Их поразила тогда искренняя, горькая усмешка матери. И ее слова: «Не бойся. Не убьет. Мы — дешевле наемных». А потом, спохватившись, она привычно зашептала: «Ну что ты такое говоришь, Бартоломео! У отца была такая тяжелая жизнь, он столько вынес всего плохого, видел столько зла от людей, он так тяжело работает, делает все, чтобы нас прокормить!»
* * *То воскресенье, так круто изменившее жизнь Кристофоро Коломбо, началось как обычно. Как всегда начинались все воскресенья в их доме: с перезвона колоколов, и криков чаек над крышей, и с благодатного «молчания» прялок и ткацких рам. Кристофоро вытянул руки поверх шерстяного кусачего одеяла и наслаждался упоительной их неподвижностью.
Мать с раннего утра была на ногах: свежевыпеченный хлеб уже ждал на столе. И вот, как раз перед тем как они с матерью были готовы идти в церковь (отец вышел немного раньше, мужчины их улицы всегда шли в церковь вместе), порыв невесть откуда налетевшего ветра распахнул небольшое окно слева от очага, и в него залетела та самая маленькая белая чайка, почти птенец, и стала биться о стены и потолок, о раструб очага, о слюдяные ромбы окна и противно вопить… А наверху испуганным, необычно громким, надрывным мычанием зашелся немой Джиованни. Им с Бартоломео пришлось бежать в церковь одним, Мать осталась с Джиованни и не пошла к мессе.

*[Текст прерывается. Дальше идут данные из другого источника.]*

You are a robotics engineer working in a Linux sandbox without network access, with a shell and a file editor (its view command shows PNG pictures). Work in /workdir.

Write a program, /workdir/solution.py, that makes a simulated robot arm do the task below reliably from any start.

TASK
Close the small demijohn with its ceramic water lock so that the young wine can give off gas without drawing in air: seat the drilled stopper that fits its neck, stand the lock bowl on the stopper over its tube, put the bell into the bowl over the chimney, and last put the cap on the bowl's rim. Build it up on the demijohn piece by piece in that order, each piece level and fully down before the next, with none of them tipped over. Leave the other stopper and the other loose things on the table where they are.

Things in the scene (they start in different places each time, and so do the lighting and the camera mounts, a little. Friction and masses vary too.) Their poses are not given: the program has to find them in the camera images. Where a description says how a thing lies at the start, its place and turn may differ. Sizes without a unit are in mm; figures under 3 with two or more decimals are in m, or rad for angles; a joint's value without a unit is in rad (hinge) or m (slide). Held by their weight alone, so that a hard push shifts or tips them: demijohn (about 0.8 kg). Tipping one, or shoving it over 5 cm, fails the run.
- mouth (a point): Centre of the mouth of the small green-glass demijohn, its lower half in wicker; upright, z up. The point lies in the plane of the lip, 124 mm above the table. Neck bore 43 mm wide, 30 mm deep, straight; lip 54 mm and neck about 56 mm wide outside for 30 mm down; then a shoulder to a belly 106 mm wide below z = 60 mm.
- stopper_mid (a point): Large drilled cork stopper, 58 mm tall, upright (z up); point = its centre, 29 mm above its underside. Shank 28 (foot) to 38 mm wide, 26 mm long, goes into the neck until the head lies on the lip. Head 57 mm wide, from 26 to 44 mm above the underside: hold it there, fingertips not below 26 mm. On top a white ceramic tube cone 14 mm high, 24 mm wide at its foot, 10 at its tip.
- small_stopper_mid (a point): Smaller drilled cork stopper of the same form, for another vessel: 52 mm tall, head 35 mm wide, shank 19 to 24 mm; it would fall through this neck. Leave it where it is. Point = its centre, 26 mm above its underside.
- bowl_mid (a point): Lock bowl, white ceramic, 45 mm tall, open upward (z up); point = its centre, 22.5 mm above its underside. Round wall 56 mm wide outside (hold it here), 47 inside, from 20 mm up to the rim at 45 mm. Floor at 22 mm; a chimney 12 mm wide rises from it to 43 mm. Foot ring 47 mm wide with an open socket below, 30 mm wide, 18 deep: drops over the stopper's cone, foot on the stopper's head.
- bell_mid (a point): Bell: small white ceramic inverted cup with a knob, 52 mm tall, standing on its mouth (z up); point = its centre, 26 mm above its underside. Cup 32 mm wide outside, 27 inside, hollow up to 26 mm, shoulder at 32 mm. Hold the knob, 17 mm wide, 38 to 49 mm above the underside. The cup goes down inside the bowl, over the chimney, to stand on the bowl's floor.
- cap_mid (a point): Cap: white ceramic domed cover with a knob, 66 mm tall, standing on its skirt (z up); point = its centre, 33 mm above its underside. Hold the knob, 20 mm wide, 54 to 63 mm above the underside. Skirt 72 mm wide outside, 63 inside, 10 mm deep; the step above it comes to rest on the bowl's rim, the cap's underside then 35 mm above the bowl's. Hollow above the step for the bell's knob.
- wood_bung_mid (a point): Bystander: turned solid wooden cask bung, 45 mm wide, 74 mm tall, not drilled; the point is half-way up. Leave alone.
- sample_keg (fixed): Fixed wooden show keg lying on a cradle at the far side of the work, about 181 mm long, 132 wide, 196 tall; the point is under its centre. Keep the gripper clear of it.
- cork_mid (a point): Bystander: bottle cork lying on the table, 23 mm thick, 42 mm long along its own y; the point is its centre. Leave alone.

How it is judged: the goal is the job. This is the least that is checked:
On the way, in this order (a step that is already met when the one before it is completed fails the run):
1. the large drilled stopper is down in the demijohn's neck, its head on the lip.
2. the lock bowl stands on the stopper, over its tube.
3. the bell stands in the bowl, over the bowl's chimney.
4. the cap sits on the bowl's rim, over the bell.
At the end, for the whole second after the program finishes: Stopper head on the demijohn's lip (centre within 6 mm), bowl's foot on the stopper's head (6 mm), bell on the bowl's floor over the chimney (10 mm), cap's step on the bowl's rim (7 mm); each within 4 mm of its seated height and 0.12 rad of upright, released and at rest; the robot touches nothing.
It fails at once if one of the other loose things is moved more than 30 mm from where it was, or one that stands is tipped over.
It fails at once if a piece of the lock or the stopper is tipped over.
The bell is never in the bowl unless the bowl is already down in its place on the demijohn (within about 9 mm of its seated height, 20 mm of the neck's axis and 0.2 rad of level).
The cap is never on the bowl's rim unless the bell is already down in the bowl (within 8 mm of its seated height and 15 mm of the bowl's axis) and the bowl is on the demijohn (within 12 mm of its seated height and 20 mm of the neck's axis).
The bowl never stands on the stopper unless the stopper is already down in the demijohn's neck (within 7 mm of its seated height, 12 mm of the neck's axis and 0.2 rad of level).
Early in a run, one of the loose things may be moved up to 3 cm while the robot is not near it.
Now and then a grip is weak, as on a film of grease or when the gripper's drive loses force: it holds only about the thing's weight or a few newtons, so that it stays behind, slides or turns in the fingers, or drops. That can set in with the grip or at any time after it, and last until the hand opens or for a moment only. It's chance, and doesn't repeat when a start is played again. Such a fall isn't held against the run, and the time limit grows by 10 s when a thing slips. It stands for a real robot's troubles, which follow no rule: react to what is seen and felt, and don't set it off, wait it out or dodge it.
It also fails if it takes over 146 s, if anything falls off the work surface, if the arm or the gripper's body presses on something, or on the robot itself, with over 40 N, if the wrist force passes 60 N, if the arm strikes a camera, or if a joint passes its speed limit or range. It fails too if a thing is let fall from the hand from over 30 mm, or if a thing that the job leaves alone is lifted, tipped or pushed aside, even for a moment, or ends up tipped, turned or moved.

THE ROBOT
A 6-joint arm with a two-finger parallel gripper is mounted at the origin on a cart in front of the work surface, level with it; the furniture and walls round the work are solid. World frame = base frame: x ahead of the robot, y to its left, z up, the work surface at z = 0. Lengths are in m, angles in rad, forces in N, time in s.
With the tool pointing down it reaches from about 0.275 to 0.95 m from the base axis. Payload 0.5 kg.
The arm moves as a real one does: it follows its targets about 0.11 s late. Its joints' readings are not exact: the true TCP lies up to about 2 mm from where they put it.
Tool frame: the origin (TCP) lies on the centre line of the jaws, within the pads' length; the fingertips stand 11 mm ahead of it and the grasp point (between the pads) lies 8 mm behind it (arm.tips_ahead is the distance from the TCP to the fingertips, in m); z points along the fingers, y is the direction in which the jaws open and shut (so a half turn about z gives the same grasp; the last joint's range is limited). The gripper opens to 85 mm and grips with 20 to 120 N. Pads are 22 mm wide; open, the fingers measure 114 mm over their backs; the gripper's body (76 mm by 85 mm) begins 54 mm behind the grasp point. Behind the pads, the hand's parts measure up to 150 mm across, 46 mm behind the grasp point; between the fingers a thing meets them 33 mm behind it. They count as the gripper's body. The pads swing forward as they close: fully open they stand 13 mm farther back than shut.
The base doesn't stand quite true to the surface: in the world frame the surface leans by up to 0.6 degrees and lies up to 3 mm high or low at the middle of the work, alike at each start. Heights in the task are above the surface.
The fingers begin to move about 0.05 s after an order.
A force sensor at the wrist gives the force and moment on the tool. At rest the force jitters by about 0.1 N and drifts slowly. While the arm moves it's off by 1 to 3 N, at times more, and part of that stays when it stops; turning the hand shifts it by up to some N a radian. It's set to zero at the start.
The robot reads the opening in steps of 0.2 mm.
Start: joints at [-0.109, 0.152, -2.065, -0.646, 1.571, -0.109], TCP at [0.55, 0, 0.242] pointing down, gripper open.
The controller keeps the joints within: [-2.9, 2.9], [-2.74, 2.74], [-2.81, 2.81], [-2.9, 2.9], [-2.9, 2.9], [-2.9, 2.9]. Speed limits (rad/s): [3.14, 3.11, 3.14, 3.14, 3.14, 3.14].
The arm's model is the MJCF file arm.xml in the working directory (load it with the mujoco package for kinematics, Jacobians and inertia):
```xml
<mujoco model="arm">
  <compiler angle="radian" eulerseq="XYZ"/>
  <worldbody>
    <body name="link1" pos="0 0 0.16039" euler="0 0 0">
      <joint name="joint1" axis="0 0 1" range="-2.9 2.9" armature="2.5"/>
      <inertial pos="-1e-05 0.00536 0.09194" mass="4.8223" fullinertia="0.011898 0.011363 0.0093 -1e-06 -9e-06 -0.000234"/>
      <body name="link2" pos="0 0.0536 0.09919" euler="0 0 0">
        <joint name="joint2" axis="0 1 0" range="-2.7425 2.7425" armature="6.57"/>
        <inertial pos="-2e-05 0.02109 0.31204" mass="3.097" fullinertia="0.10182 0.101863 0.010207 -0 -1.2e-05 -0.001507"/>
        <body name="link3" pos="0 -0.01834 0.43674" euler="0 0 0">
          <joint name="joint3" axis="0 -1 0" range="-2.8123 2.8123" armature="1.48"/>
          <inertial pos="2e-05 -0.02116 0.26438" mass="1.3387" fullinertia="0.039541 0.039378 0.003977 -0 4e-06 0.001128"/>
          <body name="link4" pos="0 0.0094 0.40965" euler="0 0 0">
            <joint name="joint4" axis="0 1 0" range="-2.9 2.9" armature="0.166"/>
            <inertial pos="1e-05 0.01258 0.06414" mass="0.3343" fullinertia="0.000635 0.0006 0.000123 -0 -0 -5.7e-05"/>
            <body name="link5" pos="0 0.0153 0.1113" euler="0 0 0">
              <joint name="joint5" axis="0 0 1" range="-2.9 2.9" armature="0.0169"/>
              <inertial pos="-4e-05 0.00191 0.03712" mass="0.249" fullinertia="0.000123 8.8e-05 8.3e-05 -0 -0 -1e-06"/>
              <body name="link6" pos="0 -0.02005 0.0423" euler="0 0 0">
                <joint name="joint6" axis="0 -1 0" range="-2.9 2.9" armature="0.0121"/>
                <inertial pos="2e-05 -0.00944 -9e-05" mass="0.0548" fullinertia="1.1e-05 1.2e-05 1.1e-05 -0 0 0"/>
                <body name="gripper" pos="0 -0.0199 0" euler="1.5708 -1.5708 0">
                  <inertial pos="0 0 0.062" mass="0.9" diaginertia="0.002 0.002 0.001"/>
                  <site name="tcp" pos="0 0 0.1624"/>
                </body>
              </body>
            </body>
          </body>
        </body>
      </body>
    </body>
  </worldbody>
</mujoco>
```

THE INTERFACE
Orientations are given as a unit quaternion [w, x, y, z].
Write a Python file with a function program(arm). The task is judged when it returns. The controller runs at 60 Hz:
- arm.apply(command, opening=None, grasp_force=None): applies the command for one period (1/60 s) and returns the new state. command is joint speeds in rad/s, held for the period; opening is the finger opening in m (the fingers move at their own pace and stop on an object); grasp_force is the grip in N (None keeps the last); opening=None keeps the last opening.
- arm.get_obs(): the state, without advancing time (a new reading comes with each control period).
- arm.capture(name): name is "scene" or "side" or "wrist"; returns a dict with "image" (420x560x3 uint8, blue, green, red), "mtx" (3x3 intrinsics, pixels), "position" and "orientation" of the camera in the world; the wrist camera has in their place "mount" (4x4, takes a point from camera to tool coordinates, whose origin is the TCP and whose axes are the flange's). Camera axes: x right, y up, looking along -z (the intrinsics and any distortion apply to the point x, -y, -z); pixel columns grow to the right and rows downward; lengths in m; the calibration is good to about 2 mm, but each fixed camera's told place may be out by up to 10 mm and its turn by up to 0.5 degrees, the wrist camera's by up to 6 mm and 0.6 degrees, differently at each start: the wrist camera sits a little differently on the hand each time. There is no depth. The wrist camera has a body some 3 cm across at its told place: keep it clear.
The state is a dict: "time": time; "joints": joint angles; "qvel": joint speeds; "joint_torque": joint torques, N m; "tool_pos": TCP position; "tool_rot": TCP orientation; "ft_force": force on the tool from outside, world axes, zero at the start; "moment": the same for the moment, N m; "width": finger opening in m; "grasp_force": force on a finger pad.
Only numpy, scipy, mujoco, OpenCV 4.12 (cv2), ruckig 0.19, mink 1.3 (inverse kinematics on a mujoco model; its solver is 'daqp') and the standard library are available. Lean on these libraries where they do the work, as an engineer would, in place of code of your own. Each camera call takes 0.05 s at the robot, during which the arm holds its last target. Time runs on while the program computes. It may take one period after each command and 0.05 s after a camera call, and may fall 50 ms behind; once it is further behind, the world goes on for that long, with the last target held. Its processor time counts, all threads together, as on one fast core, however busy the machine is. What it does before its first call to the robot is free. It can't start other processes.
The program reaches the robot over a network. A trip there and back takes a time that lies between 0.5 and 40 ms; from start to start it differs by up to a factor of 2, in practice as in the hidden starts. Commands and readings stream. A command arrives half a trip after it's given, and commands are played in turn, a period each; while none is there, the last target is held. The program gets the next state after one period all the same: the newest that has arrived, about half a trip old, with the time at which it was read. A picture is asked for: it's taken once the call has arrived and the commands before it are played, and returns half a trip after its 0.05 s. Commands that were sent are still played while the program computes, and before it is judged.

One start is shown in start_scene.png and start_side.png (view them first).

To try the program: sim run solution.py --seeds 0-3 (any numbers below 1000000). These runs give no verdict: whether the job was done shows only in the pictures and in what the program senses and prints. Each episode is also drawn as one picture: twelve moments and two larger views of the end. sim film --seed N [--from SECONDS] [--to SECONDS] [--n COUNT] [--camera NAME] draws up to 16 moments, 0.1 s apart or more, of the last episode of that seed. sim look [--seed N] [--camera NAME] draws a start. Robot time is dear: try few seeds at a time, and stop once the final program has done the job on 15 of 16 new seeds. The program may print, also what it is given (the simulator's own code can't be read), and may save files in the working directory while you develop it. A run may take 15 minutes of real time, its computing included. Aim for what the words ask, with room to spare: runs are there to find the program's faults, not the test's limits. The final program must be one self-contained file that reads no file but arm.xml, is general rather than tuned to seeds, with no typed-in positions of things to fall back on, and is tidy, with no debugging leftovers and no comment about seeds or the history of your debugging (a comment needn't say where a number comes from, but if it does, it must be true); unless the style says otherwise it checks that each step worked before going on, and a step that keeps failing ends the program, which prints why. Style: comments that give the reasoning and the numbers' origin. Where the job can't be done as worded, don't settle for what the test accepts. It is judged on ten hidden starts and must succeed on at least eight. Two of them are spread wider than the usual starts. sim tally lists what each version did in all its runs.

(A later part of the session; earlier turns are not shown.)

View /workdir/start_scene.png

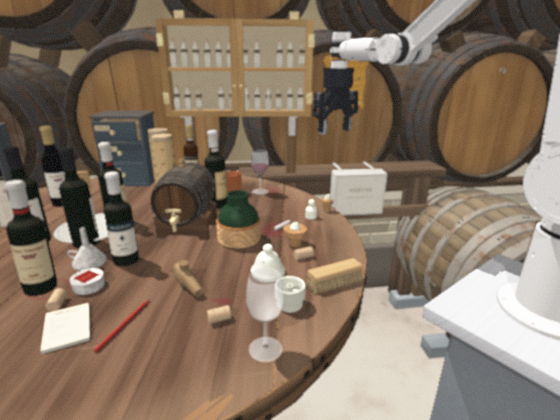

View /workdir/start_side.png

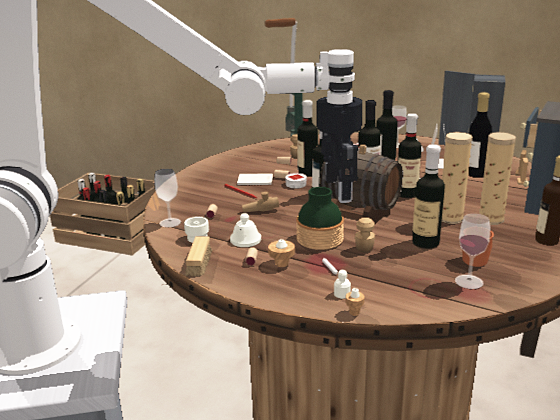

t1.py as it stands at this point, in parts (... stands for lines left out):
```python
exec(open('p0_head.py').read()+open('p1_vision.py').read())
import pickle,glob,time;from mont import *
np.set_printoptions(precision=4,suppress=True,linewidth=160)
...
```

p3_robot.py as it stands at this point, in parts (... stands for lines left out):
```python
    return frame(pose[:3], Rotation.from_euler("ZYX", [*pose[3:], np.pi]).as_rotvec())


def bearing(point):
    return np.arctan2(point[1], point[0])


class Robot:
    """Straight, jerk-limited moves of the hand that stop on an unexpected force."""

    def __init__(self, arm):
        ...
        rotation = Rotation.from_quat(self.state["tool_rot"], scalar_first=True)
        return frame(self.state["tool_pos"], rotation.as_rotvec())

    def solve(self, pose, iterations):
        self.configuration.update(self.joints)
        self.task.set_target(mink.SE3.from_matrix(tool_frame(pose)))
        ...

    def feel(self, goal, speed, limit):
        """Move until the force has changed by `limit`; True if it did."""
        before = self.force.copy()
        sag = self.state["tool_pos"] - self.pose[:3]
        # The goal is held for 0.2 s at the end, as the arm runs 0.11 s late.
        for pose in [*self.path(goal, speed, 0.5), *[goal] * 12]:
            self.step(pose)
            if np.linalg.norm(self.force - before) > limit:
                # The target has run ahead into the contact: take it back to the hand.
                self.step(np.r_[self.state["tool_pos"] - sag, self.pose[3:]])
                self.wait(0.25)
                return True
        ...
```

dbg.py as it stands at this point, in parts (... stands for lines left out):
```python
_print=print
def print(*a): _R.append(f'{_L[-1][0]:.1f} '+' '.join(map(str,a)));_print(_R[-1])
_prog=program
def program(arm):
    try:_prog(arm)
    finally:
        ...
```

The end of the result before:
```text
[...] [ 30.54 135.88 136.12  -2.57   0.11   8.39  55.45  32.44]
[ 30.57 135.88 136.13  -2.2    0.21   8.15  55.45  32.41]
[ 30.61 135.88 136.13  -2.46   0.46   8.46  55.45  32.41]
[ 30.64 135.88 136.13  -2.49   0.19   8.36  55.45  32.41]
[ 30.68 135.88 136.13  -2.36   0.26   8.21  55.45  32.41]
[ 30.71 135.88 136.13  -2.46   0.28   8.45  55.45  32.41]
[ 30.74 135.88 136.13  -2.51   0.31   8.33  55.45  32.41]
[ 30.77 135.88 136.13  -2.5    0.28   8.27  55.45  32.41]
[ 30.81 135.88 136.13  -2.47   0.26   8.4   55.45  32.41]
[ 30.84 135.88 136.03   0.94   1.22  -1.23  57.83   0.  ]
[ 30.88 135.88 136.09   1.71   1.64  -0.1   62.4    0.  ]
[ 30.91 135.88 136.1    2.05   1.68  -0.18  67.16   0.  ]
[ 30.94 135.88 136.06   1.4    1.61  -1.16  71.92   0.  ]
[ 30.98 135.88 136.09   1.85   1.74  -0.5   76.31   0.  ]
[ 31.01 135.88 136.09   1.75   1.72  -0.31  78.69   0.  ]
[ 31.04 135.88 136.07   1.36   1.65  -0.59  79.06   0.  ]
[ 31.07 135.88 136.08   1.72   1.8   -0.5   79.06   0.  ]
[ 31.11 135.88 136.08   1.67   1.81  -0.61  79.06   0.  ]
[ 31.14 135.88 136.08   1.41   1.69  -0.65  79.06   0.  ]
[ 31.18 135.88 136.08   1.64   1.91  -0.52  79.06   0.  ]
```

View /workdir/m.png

После мессы в школе все было как обычно. Fratello Mauro страдал обычным воскресным похмельем. Он сердито заставил мальчишек хором читать Библию, все самое скучное — из родословия Сима и о том, кто кого родил. Но вскоре, сам не вынеся монотонной разноголосицы, которая могла хоть кого свести с ума, подобрел (после нескольких глотков из кожаной фляги) и распустил учеников по домам пораньше.